The Bill requires that surrogacy arrangements – for the first time – be in writing, as they can currently be oral. It also specifies that the intended parents have independent legal advice (as would the surrogate and her partner), and that all parties have counselling. This aligns the law with curent practice of IVF clinics in the ACT, which currently require that the parties must have independent legal advice and counselling before entering into a surrogacy arrangement.

Unlike other Australian states and the Northern Territory, there will be no requirement for the qualification of the counsellor, other than that the counsellor ought to be independent. It seems that any counsellor will do, not just a specialised infertility counsellor. There is no requirement that the counsellor have any professional qualifications or memberships, or that, for example, that the counsellor be a social worker or psychologist.

The Bill proposes removing several restrictions. Traditional surrogacy, currently banned, will be allowed. The requirement that the intended parents must be a couple is to be abolished, enabling intended parents to be a couple or single. The current requirements that there must be a genetic link between one of the intended parents, that the surrogate must be part of a couple, and that the embryo transfer occurs in the ACT, are all to be abolished.

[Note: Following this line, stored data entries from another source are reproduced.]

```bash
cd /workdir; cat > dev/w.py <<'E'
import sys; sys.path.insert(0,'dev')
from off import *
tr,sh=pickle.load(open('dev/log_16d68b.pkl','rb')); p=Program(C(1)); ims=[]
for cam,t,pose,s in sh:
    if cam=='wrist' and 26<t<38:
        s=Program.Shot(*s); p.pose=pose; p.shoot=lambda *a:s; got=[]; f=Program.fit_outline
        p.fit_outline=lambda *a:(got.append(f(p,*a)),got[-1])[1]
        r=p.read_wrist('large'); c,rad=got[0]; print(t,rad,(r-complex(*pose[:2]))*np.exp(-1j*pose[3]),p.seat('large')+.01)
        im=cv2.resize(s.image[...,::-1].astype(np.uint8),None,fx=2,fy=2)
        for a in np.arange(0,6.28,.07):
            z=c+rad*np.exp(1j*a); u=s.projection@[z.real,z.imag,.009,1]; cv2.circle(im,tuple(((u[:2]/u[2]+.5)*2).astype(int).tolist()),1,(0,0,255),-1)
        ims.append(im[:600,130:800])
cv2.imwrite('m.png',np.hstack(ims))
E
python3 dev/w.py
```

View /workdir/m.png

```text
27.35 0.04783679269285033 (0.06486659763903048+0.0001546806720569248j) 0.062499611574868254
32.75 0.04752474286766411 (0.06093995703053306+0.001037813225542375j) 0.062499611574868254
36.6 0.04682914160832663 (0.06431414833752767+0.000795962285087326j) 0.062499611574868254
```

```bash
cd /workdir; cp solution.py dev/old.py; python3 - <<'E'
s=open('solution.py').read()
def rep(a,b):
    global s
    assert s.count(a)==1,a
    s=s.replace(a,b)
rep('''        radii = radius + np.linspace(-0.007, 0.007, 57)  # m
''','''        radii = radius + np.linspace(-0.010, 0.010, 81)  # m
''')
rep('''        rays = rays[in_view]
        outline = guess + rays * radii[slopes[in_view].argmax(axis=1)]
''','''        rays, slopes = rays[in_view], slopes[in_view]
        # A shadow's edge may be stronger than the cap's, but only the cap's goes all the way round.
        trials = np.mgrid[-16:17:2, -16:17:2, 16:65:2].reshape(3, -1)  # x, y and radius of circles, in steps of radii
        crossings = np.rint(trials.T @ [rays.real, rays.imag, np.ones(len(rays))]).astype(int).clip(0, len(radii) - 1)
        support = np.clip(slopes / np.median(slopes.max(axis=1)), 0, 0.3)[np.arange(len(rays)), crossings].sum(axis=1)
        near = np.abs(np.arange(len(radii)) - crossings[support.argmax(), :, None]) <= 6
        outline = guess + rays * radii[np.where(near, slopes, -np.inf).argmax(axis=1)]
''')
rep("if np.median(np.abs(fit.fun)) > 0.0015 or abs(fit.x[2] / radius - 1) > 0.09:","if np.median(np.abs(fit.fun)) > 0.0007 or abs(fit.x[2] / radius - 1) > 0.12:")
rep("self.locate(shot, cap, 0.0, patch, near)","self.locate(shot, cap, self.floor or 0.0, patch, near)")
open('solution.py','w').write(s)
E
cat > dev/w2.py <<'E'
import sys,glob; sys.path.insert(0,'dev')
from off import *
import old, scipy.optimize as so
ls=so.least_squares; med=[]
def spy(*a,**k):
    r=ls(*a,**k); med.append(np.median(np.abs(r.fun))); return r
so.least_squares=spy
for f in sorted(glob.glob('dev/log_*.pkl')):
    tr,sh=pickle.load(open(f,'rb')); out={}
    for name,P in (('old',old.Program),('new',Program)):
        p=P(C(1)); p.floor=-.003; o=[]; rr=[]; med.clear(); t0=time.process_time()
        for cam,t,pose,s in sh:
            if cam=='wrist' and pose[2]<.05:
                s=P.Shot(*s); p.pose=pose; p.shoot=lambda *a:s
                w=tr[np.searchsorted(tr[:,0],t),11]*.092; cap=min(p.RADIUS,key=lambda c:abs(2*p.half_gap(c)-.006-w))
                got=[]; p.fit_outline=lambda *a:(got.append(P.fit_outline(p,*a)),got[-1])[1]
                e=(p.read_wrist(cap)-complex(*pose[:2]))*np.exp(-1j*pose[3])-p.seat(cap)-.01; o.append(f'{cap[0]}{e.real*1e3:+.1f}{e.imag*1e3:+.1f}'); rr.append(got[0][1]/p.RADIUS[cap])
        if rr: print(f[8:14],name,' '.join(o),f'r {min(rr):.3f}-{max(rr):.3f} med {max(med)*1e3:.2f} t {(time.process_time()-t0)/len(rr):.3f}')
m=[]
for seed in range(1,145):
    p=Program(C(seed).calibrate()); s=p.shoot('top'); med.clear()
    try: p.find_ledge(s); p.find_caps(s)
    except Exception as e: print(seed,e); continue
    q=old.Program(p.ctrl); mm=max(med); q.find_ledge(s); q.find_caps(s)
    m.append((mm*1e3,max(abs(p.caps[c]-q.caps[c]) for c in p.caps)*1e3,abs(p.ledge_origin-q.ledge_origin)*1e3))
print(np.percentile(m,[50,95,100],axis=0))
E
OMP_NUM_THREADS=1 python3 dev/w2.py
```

The Bill would also allow those who have a child born from traditional surrogacy within the ACT to be able to obtain a parentage order, with a sunset period of five years after the Act commences.

The ACT Supreme Court will have the discretion to make a parentage order when there has been commercial surrogacy. This might be, for example, a gay couple who had undertaken surrogacy in India when only one of the men is named on the birth certificate, or a couple who had undertaken surrogacy in Thailand where the genetic father is named on the birth certificate, along with the surrogate.

However, in order to obtain that order, the court would need to be satisfied that there is a pressing disadvantage facing the child that would be alleviated by making a parentage order about the child.

If parents came to the Supreme Court seeking a parentage order for a child born as a result of commercial surrogacy (even overseas) they would still have to run the gauntlet that the court might refer them to authorities. The Bill clearly expresses that there will be no let-up on those who have engaged in commercial surrogacy, but this statement stands in contrast to the reality that there have been no prosecutions in the 19 years of the Bill's existence. However, the offence of entering into a commercial surrogacy arrangement (currently a commercial substitute parentage agreement) has no time limit for prosecution. The risk that parents will be referred to authorities will deter them from asking in the first place.

The Bill will enable surrogates to have bodily autonomy as to how they manage their pregnancy and childbirth like other women, and like surrogates do under similar laws elsewhere in Australia.

The concept of 'substitute parents' and 'substitute parentage order' will be replaced with 'intended parents' and 'parentage order'.

Oddly, the current liberal regime for expenses is to be replaced with a highly proscriptive one. This appears, unintentionally, to be a case of two steps forward with the Bill, and one step back with expenses. While for the first time the surrogate and partner can be compensated for necessary time away from work, any payments made to the surrogate for maternity clothes, breastmilk pump and bottles, housekeeping, massages or acupuncture, to engage a locum if self-employed, to pay for the surrogate or partner's new will, will be characterised as a payments that are commercial in nature, and therefore would be commercial surrogacy, and illegal.

Travel, accommodation and parking will be allowed to be reimbursed when the surrogate is going to see the doctor, but not when going to see the counsellor, and only sometimes when going to see the lawyer. Australia is a big place. Surrogates are commonly located interstate and may be a long way from their doctor, counsellor or lawyer, and may not want or be able to use electronic attendances.

The Bill is to be debated later in November. It will either be enacted before the end of the month, or referred to committee, to be dealt with in early 2024.